При организации таких концертов всегда возникают трудности. Прежде всего надо продать билеты. В том городе, где вы собираетесь петь, должно быть достаточно жителей, чтобы зал был заполнен. У певца — свои проблемы: вместо трех — четырех арий, которые он обычно поет за спектакль, здесь за один вечер приходится исполнять пятнадцать-двадцать арий и песен, то есть в пять раз больше. И все это надо делать одному: нет ни хора, ни арий в исполнении других певцов, чтобы дать возможность отдохнуть вашему голосу.

Хотя при аншлаге певцы получают большой гонорар, сольный концерт — очень тяжелый труд. Это еще и большой риск. Здесь вы совсем не защищены и очень уязвимы — не так, как в опере, где участвуют еще сто человек. На сольном концерте может случиться все, что угодно. Поэтому-то Герберт и решил осуществить эту идею не в Нью-Йорке, а в другом городе.
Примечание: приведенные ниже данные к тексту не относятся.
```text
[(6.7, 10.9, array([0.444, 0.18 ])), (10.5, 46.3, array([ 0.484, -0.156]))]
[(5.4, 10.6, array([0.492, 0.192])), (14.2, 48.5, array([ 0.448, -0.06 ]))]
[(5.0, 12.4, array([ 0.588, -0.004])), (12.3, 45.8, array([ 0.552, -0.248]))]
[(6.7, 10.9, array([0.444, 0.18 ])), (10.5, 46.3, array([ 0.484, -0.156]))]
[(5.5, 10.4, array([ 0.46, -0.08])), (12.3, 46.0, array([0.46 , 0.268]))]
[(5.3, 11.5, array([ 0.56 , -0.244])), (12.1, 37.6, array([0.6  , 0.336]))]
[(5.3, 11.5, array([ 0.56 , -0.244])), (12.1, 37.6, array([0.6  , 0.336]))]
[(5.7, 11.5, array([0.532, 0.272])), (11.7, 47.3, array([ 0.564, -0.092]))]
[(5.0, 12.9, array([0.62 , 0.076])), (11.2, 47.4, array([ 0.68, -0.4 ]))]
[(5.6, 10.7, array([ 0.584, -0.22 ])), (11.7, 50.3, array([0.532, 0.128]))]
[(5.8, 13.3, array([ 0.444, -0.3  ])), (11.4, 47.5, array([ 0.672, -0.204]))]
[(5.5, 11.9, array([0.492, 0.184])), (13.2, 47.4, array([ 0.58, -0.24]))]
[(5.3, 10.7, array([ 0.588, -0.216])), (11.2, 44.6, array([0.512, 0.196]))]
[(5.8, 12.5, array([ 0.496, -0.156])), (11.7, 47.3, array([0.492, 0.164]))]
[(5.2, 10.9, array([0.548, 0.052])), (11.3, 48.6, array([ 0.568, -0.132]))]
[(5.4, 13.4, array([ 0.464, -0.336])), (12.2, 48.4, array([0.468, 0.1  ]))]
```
Концерт в Либерти прошел хорошо, зрители были довольны, я тоже. Чуть позже, в том же 1973 году, я дал концерт уже в Карнеги-Холл. И тоже успешно. С тех пор я часто выступаю в сольных концертах, но не забываю, что инициатива первого такого концерта принадлежала Герберту. Думаю, что в этом одна из причин нашего успешного сотрудничества: ведь мы оба всегда готовы к новым впечатлениям, всегда готовы принять новые предложения. Вот уже двадцать семь лет мы проводим в жизнь новые идеи.

Вскоре после успешных концертов в Нью-Йорке состоялся и мой первый телевизионный концерт: мы выступали в «Метрополитэн-Опера» вместе с Джоан Сазерленд. С волнением представлял я себе, что мое пение слушают столько людей — не три-четыре тысячи, а миллионы! Но в то же время понимал, что если не спою хорошо или возьму фальшивую ноту, то об этом узнают миллионы слушателей. Но все прошло гладко. Так я утвердился в новом для себя виде выступлений.

Оперный спектакль — плод усилий многих людей, и мне это нравится. Конечно, приятно, когда тебе аплодируют за спетую арию или приходится выходить на поклон тебе одному. Но в основном художественное впечатление от оперы зависит от многих людей, особенно если они прекрасно выступают и слаженно работают все вместе. Когда те, с кем я выступаю в спектакле, поют хорошо, я испытываю радость, как от собственного успеха. Это как в спортивной команде — гол забивают отдельные игроки, но игра всех остальных также важна для окончательного счета в матче. Именно так я и чувствую себя в опере, начиная с первого своего выступления в 1961 году.